Hegseth also has the participation of the US armed forces in the defense against illegal migration, the power of the troops, captured migrants on the southern border, expanded military deportation flights and expanded the camps of migrants in the US base in Guantánamo Bay. Although the military has long been one of the most respected institutions in the country, its reputation has fallen dramatically in recent years, and the US troops in polarizing activities such as police work, which could separate the border to the Americans' armed forces, could further undermine the trust of the Americans.

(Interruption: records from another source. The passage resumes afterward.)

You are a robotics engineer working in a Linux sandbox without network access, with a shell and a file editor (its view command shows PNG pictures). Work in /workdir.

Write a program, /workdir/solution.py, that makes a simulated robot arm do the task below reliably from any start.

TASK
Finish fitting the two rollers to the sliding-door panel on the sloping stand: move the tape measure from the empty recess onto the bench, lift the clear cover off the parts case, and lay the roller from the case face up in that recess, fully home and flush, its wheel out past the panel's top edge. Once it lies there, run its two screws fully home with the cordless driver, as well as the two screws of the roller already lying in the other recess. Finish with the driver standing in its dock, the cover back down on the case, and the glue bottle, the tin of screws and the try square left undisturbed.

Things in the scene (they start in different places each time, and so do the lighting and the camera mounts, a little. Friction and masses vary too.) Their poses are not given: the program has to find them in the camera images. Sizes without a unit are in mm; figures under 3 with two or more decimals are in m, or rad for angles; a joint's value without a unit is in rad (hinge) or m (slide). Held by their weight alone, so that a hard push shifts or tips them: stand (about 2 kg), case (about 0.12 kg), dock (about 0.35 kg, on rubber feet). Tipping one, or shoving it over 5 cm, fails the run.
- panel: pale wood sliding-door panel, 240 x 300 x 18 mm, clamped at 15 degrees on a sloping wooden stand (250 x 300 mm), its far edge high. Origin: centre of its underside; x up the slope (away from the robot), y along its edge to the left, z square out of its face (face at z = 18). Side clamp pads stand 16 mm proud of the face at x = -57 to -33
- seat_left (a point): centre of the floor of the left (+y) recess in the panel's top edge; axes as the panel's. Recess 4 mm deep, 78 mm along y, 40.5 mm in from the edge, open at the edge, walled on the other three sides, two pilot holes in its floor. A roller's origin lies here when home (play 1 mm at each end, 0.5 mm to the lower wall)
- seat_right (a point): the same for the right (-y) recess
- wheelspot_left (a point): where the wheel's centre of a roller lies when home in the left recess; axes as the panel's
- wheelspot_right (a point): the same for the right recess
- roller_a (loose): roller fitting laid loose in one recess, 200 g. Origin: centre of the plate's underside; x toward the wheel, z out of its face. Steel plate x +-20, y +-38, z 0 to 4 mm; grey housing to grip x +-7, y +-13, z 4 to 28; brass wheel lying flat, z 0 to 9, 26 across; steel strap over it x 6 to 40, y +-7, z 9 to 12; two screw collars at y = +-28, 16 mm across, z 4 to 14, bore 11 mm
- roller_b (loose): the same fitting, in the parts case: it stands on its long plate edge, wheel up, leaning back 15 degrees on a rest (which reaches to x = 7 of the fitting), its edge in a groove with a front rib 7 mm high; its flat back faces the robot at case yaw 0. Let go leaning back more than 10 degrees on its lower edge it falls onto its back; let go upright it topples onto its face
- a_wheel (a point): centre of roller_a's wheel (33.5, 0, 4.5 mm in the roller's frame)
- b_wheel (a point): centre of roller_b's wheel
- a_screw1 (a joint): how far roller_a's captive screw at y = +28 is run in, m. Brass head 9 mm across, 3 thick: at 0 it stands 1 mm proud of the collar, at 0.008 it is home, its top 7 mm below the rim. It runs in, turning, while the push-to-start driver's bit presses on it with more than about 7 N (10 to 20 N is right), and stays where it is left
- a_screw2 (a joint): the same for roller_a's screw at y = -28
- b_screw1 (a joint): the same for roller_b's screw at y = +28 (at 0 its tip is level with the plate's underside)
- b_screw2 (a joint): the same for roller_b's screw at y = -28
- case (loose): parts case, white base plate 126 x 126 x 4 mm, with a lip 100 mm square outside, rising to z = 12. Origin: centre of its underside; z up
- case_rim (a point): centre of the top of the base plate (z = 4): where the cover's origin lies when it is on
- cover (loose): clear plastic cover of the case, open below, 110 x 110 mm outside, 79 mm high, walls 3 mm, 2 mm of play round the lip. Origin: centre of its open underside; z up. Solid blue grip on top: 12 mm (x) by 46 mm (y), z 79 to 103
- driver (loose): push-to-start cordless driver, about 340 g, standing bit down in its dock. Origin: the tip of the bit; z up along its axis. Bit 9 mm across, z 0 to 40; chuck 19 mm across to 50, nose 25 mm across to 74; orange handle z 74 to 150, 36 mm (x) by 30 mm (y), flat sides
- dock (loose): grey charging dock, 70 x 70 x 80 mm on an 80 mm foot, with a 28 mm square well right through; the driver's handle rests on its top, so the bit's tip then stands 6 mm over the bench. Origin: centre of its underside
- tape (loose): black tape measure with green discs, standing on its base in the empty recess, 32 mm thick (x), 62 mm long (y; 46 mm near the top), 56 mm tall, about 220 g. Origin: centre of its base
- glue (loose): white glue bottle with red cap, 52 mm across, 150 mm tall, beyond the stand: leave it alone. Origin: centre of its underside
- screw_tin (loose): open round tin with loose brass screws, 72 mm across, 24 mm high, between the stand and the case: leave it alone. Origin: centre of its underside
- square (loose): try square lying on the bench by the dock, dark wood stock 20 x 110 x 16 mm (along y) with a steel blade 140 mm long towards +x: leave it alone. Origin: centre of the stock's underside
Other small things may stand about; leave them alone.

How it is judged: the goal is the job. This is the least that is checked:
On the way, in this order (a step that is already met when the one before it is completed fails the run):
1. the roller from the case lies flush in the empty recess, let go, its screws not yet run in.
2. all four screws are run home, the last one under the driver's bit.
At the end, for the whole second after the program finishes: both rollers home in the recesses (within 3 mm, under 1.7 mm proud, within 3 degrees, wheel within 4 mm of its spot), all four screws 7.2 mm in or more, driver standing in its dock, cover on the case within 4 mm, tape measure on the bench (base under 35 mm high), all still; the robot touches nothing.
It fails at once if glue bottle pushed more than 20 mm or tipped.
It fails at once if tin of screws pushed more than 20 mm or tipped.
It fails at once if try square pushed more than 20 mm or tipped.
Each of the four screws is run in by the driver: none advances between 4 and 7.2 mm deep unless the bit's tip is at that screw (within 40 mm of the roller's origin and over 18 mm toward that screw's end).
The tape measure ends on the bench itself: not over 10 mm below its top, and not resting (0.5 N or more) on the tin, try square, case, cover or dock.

Like Trump himself, Hegseth took a combative, standard -bustling approach to his leadership of the Pentagon, attacked enemies online, mocked “fake news” media and beats the government's security rules. On Wednesday, he headed a Christian prayer service in the Pentagon Auditorium, an extremely unusual step for the leader of a workforce, which includes more than 3 million people who come from a variety of backgrounds and beliefs.

The chairman of the joint chiefs of staff, the general staff of the Air Force Dan Caine, was nominated by Trump after President General Charles Q. Brown, the second black officer, who serves in this role, and had abruptly released other top officers in February. Caine, a respected former officer of the National Guard with fewer command experience than most former JCS chairman, has so far retained a low profile and said little about his views. In his hearing for confirmation, Caine – who denied a story that Trump said about him when he met a military base in Iraq – that he would be willing to be released to follow the constitution. (Other top broth that anticipates Hegseth's movements to tear down the top ranks of the military have tried to keep their heads and avoid controversial problems.)

The service academies, including West Point and the Naval Academy, are now at the center of the government of the government to redesign the military culture. In response to an order of the White House, which prohibits the teaching of “division concepts” and the references to racism in American history at the academies, managers at schools removed books from library shelves and change the curricula. Sometimes, in the expectation of the preferences of the administration, they also closed student groups in connection with breed, gender and ethnicity, and the speakers and events that they feared violated the new rules.

It is difficult to know how West Point -Cadets feel about all this. The academy has no independent student newspaper and few venues where students can express their views on such topics. Like most service members, cadets usually keep their political beliefs for themselves.

Kori Schake, Senior Fellow at the American Enterprise Institute, told me that Trump undermines the principles of the US military culture, including the apolitical nature and the jury of the institution of the institution towards the constitution and not one person. While the checks from Trump's first term in office are long over, Schake said: “What I see as a continuity from 2020, President Trump, who tries to corrode the good order and discipline of the American military in order to create a much more personal kind of loyalty.”

In his remarks from 2020 in West Point, Trump largely adhered to a typical president and congratulated troops to make it through the hardships of the academy life and to praise the army guides such as Douglas Macarthur and George Patton. Perhaps his current speech will take a similar tone. If this is the case, it will mark a departure from its newer appearances at troop events. When he spoke to Qatar in Qatar this month in Qatar this month, Trump sounded like no other president in a military environment. He criticized “fake generals” that do not adhere to his worldview, the role of allies like France when winning the Second World War, and suggested that he could run for a third term.

Trump praised the service members who gathered around him because he “defended our interests, supported our allies and secured our homeland”.

“And you know what? Make America great again,” he continued. “That happened. It happened very quickly.”